From 1957 through 2022, 10 billion HDD units were shipped with total revenues over the same period of over US$1 trillion (US$1,000 billion). The peak revenue in 2012 was about US$37 billion and since 2014 the HDD industry total revenue has been between US$30 billion and US$20 billion generally trending downward.

At the same time, except for the storage recession through a good part of 2022 and all of 2023, HDD prices have been generally increasing as shipments for legacy enterprise, consumer, and computer applications have been displaced by SSDs and as high-capacity enterprise HDDs have grown in total HDD market share. In 2022, HDD total shipments were 172 million units and US$20.4 billion. We estimate that unit shipments in 2023 would total about 127 million units with total revenues less than US$14 billion. Total estimated HDD capacity shipments were a bit less than 900 Exabytes in 2023.

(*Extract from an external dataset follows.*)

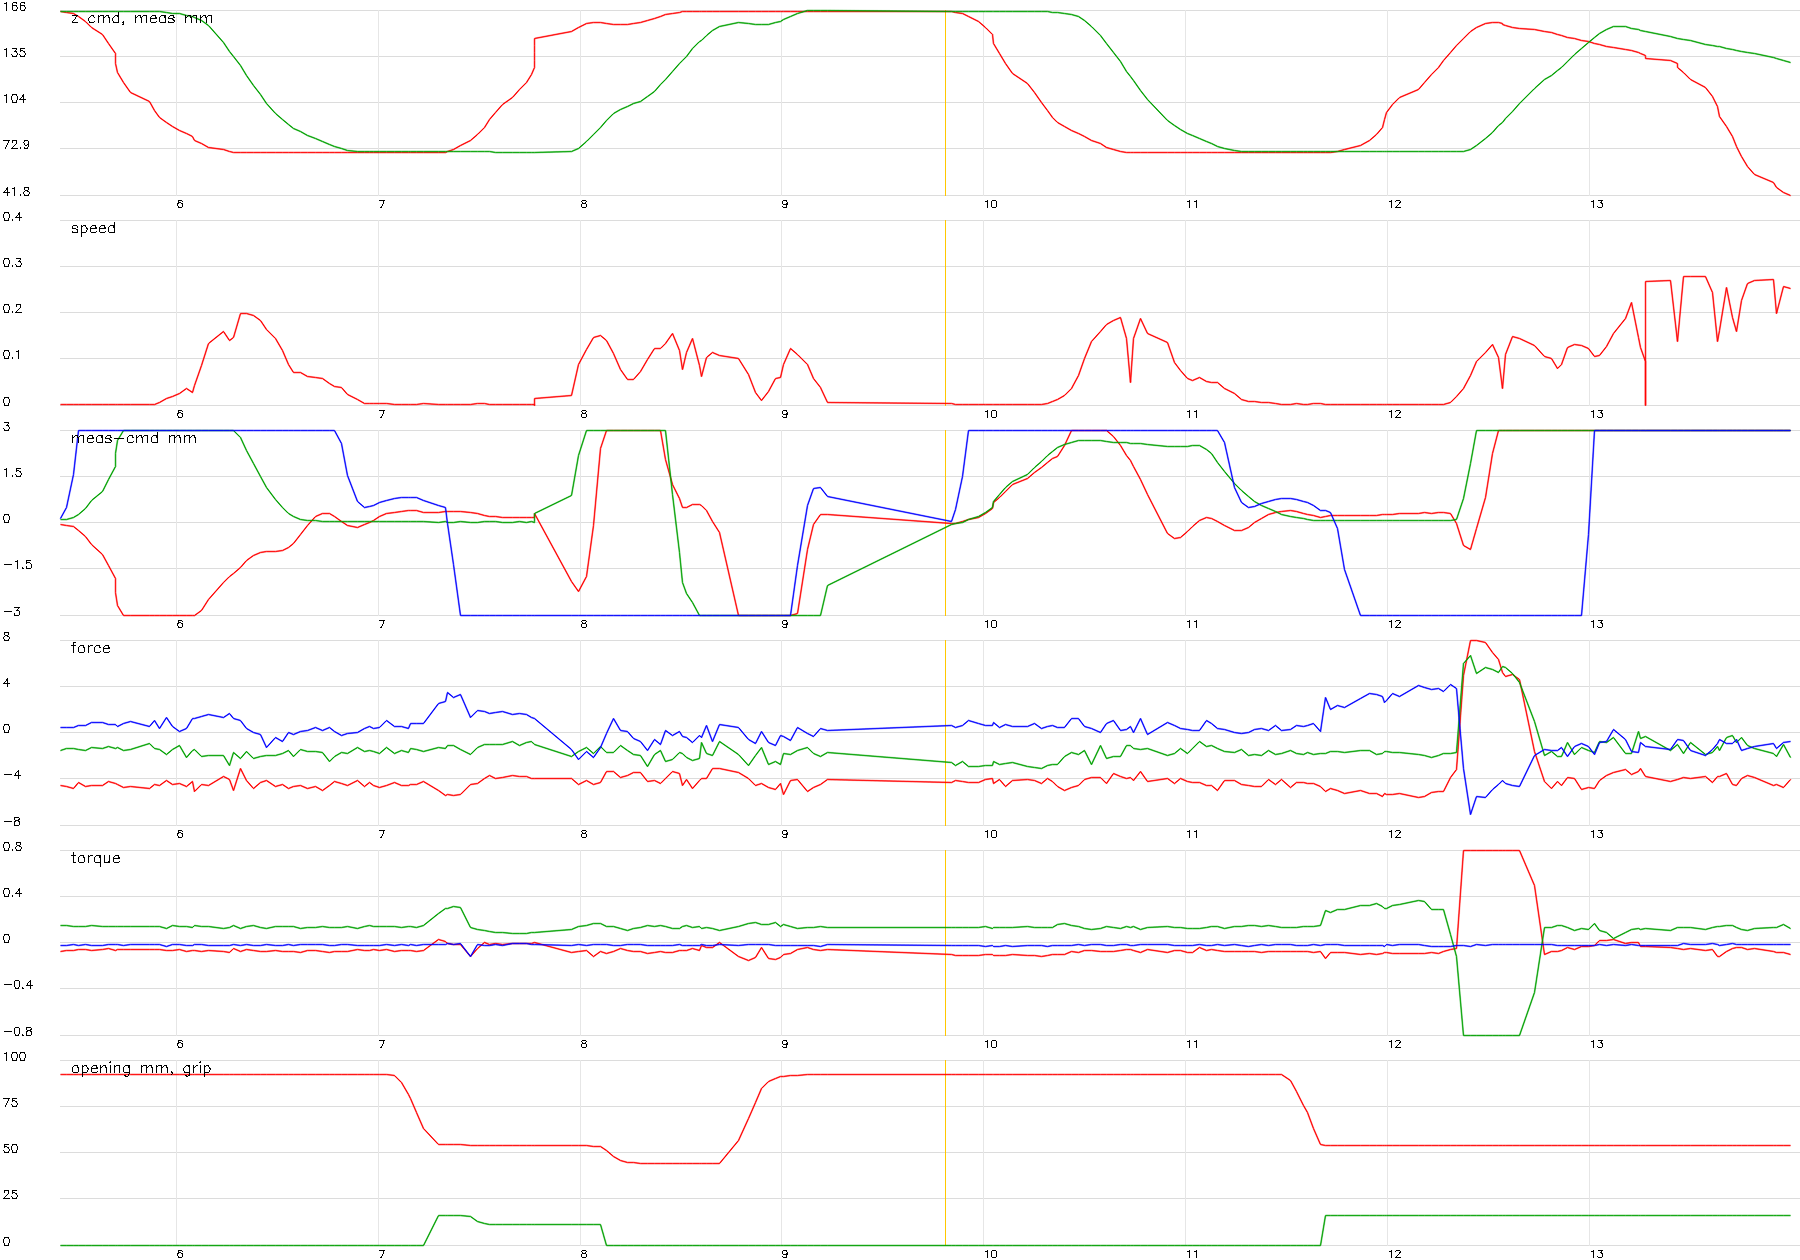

Our expectations are that increasing demand for storage for AI and other applications and reduced inventories of storage products from that pandemic at customers will drive demand for digital storage of all types in 2024. We are already seeing signs of a recovery in the NAND flash and SSD market going into 2024 and we expect that HDDs will also see increased demand in this year.

The HDD industry experienced revenue growth from its start in 1956 until a peak in 2012. Since that peak HDD revenues and unit shipments have declined. 2024 projections are for 127 million units shipped with industry revenues of less than US$14 billion and total storage capacity shipments of a bit less than 900 Exabytes.